25. Nosce te ipsum

Nosce te ipsum – Conhece-te a ti mesmo: esse é um dos pilares de uma vida digna de ser revivida mil vezes. Por muito tempo assim pensei, até que, um certo dia, ao olhar para trás, nas raras ocasiões em que o faço, observei largas pegadas de lama que deixei ao longo dos corredores de meu castelo – fui agraciado pela dúvida com uma nova interrogação.

Certas faculdades, possibilidades, são sensíveis e, por isso, sucumbem ao mero toque; no ato de caminhar pelo meu próprio castelo perdi, muitas vezes, o pudor que se faz necessário nessa árdua tarefa – toquei demais, julguei demais – e, assim, polui o interior desse imponente e entenebrecido castelo.

Retidão no julgamento: foi-me, diversas vezes, recomendada tal faculdade. Pathos nas atitudes, por outro lado, tem a sua porta marcada com um grande aviso de perigo: é aconselhável ser parcimonioso no uso. Ambas as faculdades seguem caminhos opostos e se apegar a uma ou a outra pode significar tanto a catástrofe do apequenar-se diante de si quanto a grandeza de ser, potencialmente, toda a extensão de seu próprio castelo, ser múltiplo.

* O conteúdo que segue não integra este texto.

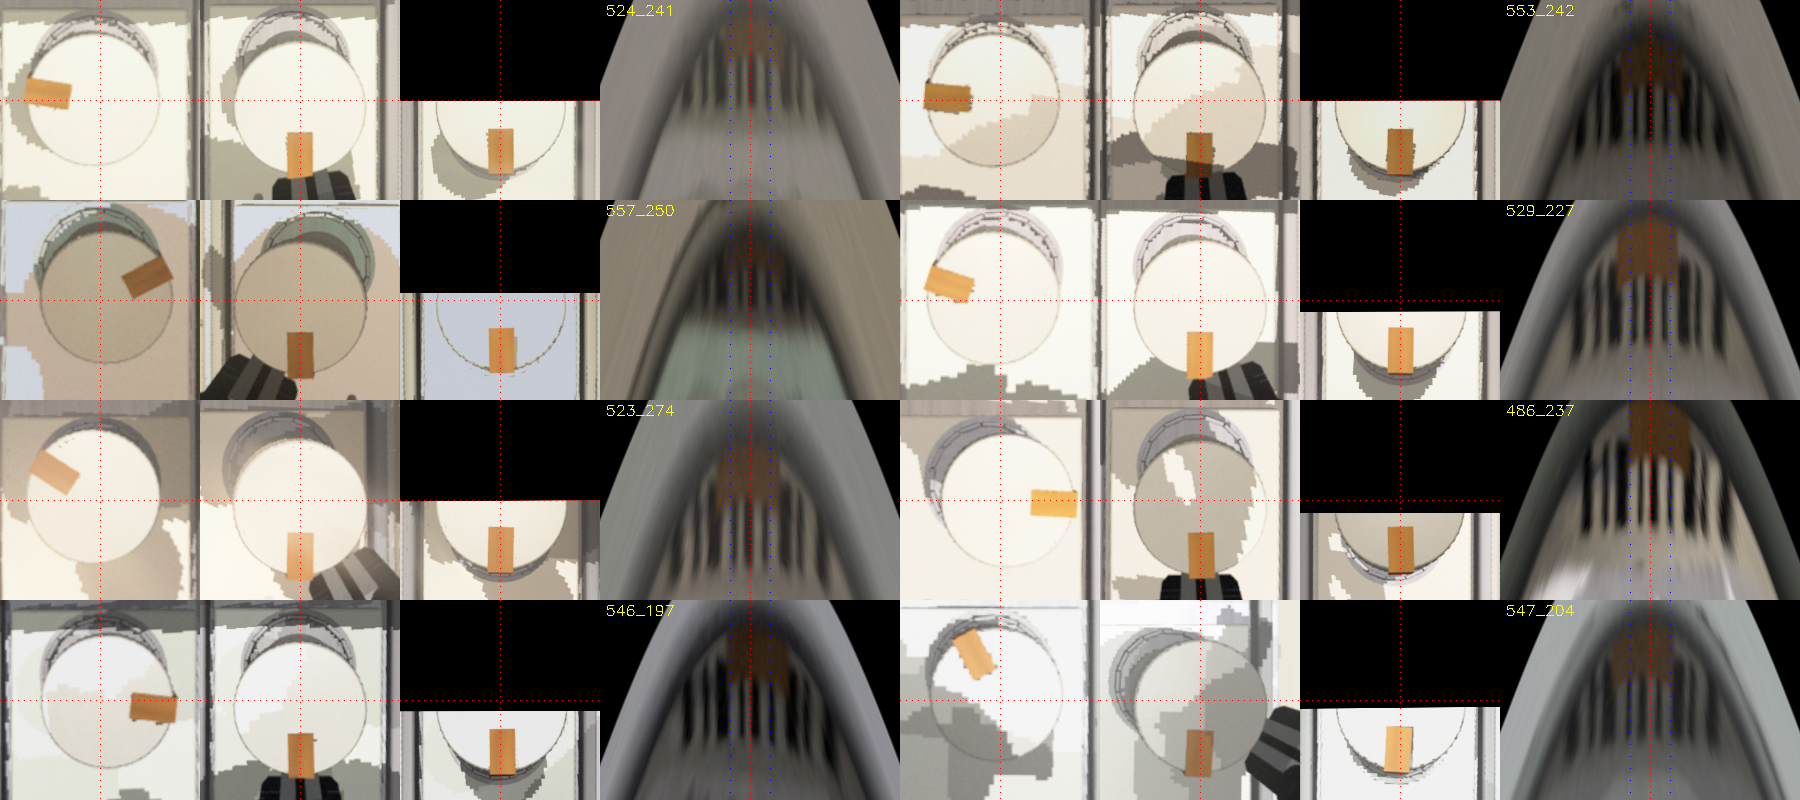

O pudor é o que brota do equilíbrio desses dois opostos: e o mais belo olhar sobre a vida está a meia altura, não no solo, não nas nuvens – Frederico sussurrou para mim. Armado com o pudor, tem-se a sensibilidade necessária para andar pelo seu próprio castelo sem macular sua estrutura, julga-se vagarosamente e com a dose certa de paixão.

A mais alta forma de pudor é expressa na defesa de possibilidades ao invés de posições. O despudorado é aquele que lança afirmações sem fazer as considerações necessárias, o despudorado é constantemente um doente apaixonado por pontos finais e que sente repulsa por interrogações. Quando em seu castelo, esse ser deixa portas escancaradas, inutiliza outras tantas e expele, como acabei por fazer, um rastro de sujeira em todo corredor por onde passa.

No caso desse indivíduo, o “conhece-te a ti mesmo” pode ser uma fórmula para sua própria deformação, pois, sem o pudor, opera, aqui, no ramo do autoconhecimento, algo similar ao princípio da incerteza da mecânica quântica: não é possível conhecer a si mesmo sob certos ângulos sem, ao mesmo tempo, perder a capacidade de conhecer a si mesmo sob outros tantos possíveis, milhares, de ângulos.

Friso: perder a si mesmo, saindo da trilha formada por essas pegadas, pode ser, por muitas vezes, a melhor forma de se encontrar, pois, em palavras drumondianas, bater em portas erradas costuma resultar em descobertas.

Relanço a pergunta: queres ser uno, ou queres ser múltiplo?